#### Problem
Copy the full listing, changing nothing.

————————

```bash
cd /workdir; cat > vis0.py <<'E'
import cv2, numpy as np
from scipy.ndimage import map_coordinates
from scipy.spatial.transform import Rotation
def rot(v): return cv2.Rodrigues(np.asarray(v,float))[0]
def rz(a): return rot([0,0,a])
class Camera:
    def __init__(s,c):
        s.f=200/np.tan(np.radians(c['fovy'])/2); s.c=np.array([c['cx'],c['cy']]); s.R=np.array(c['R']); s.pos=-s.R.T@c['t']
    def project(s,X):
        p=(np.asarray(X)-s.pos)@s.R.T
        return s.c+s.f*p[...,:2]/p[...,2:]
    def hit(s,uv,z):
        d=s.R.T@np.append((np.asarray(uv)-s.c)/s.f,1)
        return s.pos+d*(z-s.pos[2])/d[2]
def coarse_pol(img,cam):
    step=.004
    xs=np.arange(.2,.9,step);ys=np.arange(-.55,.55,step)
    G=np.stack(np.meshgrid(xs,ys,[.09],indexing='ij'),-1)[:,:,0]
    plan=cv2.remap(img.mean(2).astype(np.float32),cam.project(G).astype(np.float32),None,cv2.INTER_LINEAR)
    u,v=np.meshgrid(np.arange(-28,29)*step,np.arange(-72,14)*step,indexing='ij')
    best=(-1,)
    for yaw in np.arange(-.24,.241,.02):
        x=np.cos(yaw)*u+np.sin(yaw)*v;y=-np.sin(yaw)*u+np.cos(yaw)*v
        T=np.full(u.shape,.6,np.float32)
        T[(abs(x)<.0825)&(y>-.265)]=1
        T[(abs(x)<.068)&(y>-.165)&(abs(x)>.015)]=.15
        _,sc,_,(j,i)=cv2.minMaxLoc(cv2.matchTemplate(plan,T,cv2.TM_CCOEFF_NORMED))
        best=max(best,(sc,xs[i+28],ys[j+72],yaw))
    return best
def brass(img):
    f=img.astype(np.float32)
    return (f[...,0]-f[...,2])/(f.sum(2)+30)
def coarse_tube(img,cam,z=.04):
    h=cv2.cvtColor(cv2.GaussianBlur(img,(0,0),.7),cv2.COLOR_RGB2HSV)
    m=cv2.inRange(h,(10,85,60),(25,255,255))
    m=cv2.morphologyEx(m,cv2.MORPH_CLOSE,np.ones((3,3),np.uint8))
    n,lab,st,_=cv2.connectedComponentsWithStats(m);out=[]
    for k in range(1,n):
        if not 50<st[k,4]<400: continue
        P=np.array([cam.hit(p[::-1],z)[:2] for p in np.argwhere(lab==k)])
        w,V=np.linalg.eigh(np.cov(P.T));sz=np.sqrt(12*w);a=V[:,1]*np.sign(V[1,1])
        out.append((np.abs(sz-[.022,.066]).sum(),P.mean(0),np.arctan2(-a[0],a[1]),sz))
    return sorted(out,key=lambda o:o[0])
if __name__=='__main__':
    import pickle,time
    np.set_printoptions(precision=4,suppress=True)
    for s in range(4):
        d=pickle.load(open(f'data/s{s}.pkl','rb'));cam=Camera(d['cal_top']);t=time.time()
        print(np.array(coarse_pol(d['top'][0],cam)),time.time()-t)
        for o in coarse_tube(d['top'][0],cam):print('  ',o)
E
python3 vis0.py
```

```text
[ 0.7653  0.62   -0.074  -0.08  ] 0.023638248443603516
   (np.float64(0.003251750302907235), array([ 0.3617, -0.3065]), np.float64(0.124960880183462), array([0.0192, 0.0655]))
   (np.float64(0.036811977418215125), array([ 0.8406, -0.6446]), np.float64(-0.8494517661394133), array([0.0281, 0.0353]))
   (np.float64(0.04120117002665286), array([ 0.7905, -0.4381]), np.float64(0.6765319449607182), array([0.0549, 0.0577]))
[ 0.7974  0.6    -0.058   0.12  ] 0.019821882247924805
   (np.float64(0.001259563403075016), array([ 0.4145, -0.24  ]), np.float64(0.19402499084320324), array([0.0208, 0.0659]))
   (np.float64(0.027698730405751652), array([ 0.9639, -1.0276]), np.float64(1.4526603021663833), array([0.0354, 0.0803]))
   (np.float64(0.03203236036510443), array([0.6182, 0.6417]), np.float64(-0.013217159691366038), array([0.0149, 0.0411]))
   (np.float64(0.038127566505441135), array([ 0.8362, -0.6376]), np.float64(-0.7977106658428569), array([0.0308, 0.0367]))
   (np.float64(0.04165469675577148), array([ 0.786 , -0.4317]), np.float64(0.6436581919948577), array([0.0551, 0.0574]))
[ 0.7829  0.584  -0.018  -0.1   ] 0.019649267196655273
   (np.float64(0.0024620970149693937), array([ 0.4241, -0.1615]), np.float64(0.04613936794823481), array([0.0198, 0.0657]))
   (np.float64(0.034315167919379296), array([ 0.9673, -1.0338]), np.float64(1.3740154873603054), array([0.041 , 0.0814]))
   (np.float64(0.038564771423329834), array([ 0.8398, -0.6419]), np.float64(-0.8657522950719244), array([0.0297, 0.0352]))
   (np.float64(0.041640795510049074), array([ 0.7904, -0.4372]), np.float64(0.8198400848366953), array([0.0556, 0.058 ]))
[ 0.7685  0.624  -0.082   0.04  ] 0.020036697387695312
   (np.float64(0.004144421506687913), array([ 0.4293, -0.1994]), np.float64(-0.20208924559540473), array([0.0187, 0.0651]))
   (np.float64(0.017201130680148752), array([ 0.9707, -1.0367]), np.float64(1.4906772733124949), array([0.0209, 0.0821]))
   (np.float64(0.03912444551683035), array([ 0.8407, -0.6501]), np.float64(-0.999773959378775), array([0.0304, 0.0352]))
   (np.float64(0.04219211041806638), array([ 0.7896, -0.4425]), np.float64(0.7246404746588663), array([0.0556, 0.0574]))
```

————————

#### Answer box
```bash
cd /workdir; cat > vis0.py <<'E'
import cv2, numpy as np
from scipy.ndimage import map_coordinates
from scipy.spatial.transform import Rotation
def rot(v): return cv2.Rodrigues(np.asarray(v,float))[0]
def rz(a): return rot([0,0,a])
class Camera:
    def __init__(s,c):
        s.f=200/np.tan(np.radians(c['fovy'])/2); s.c=np.array([c['cx'],c['cy']]); s.R=np.array(c['R']); s.pos=-s.R.T@c['t']
    def project(s,X):
        p=(np.asarray(X)-s.pos)@s.R.T
        return s.c+s.f*p[...,:2]/p[...,2:]
    def hit(s,uv,z):
        d=s.R.T@np.append((np.asarray(uv)-s.c)/s.f,1)
        return s.pos+d*(z-s.pos[2])/d[2]
def coarse_pol(img,cam):
    step=.004
    xs=np.arange(.2,.9,step);ys=np.arange(-.55,.55,step)
    G=np.stack(np.meshgrid(xs,ys,[.09],indexing='ij'),-1)[:,:,0]
    plan=cv2.remap(img.mean(2).astype(np.float32),cam.project(G).astype(np.float32),None,cv2.INTER_LINEAR)
    u,v=np.meshgrid(np.arange(-28,29)*step,np.arange(-72,14)*step,indexing='ij')
    best=(-1,)
    for yaw in np.arange(-.24,.241,.02):
        x=np.cos(yaw)*u+np.sin(yaw)*v;y=-np.sin(yaw)*u+np.cos(yaw)*v
        T=np.full(u.shape,.6,np.float32)
        T[(abs(x)<.0825)&(y>-.265)]=1
        T[(abs(x)<.068)&(y>-.165)&(abs(x)>.015)]=.15
        _,sc,_,(j,i)=cv2.minMaxLoc(cv2.matchTemplate(plan,T,cv2.TM_CCOEFF_NORMED))
        best=max(best,(sc,xs[i+28],ys[j+72],yaw))
    return best
def brass(img):
    f=img.astype(np.float32)
    return (f[...,0]-f[...,2])/(f.sum(2)+30)
def coarse_tube(img,cam,z=.04):
    h=cv2.cvtColor(cv2.GaussianBlur(img,(0,0),.7),cv2.COLOR_RGB2HSV)
    m=cv2.inRange(h,(10,85,60),(25,255,255))
    m=cv2.morphologyEx(m,cv2.MORPH_CLOSE,np.ones((3,3),np.uint8))
    n,lab,st,_=cv2.connectedComponentsWithStats(m);out=[]
    for k in range(1,n):
        if not 50<st[k,4]<400: continue
        P=np.array([cam.hit(p[::-1],z)[:2] for p in np.argwhere(lab==k)])
        w,V=np.linalg.eigh(np.cov(P.T));sz=np.sqrt(12*w);a=V[:,1]*np.sign(V[1,1])
        out.append((np.abs(sz-[.022,.066]).sum(),P.mean(0),np.arctan2(-a[0],a[1]),sz))
    return sorted(out,key=lambda o:o[0])
if __name__=='__main__':
    import pickle,time
    np.set_printoptions(precision=4,suppress=True)
    for s in range(4):
        d=pickle.load(open(f'data/s{s}.pkl','rb'));cam=Camera(d['cal_top']);t=time.time()
        print(np.array(coarse_pol(d['top'][0],cam)),time.time()-t)
        for o in coarse_tube(d['top'][0],cam):print('  ',o)
E
python3 vis0.py
```

```text
[ 0.7653  0.62   -0.074  -0.08  ] 0.023638248443603516
   (np.float64(0.003251750302907235), array([ 0.3617, -0.3065]), np.float64(0.124960880183462), array([0.0192, 0.0655]))
   (np.float64(0.036811977418215125), array([ 0.8406, -0.6446]), np.float64(-0.8494517661394133), array([0.0281, 0.0353]))
   (np.float64(0.04120117002665286), array([ 0.7905, -0.4381]), np.float64(0.6765319449607182), array([0.0549, 0.0577]))
[ 0.7974  0.6    -0.058   0.12  ] 0.019821882247924805
   (np.float64(0.001259563403075016), array([ 0.4145, -0.24  ]), np.float64(0.19402499084320324), array([0.0208, 0.0659]))
   (np.float64(0.027698730405751652), array([ 0.9639, -1.0276]), np.float64(1.4526603021663833), array([0.0354, 0.0803]))
   (np.float64(0.03203236036510443), array([0.6182, 0.6417]), np.float64(-0.013217159691366038), array([0.0149, 0.0411]))
   (np.float64(0.038127566505441135), array([ 0.8362, -0.6376]), np.float64(-0.7977106658428569), array([0.0308, 0.0367]))
   (np.float64(0.04165469675577148), array([ 0.786 , -0.4317]), np.float64(0.6436581919948577), array([0.0551, 0.0574]))
[ 0.7829  0.584  -0.018  -0.1   ] 0.019649267196655273
   (np.float64(0.0024620970149693937), array([ 0.4241, -0.1615]), np.float64(0.04613936794823481), array([0.0198, 0.0657]))
   (np.float64(0.034315167919379296), array([ 0.9673, -1.0338]), np.float64(1.3740154873603054), array([0.041 , 0.0814]))
   (np.float64(0.038564771423329834), array([ 0.8398, -0.6419]), np.float64(-0.8657522950719244), array([0.0297, 0.0352]))
   (np.float64(0.041640795510049074), array([ 0.7904, -0.4372]), np.float64(0.8198400848366953), array([0.0556, 0.058 ]))
[ 0.7685  0.624  -0.082   0.04  ] 0.020036697387695312
   (np.float64(0.004144421506687913), array([ 0.4293, -0.1994]), np.float64(-0.20208924559540473), array([0.0187, 0.0651]))
   (np.float64(0.017201130680148752), array([ 0.9707, -1.0367]), np.float64(1.4906772733124949), array([0.0209, 0.0821]))
   (np.float64(0.03912444551683035), array([ 0.8407, -0.6501]), np.float64(-0.999773959378775), array([0.0304, 0.0352]))
   (np.float64(0.04219211041806638), array([ 0.7896, -0.4425]), np.float64(0.7246404746588663), array([0.0556, 0.0574]))
```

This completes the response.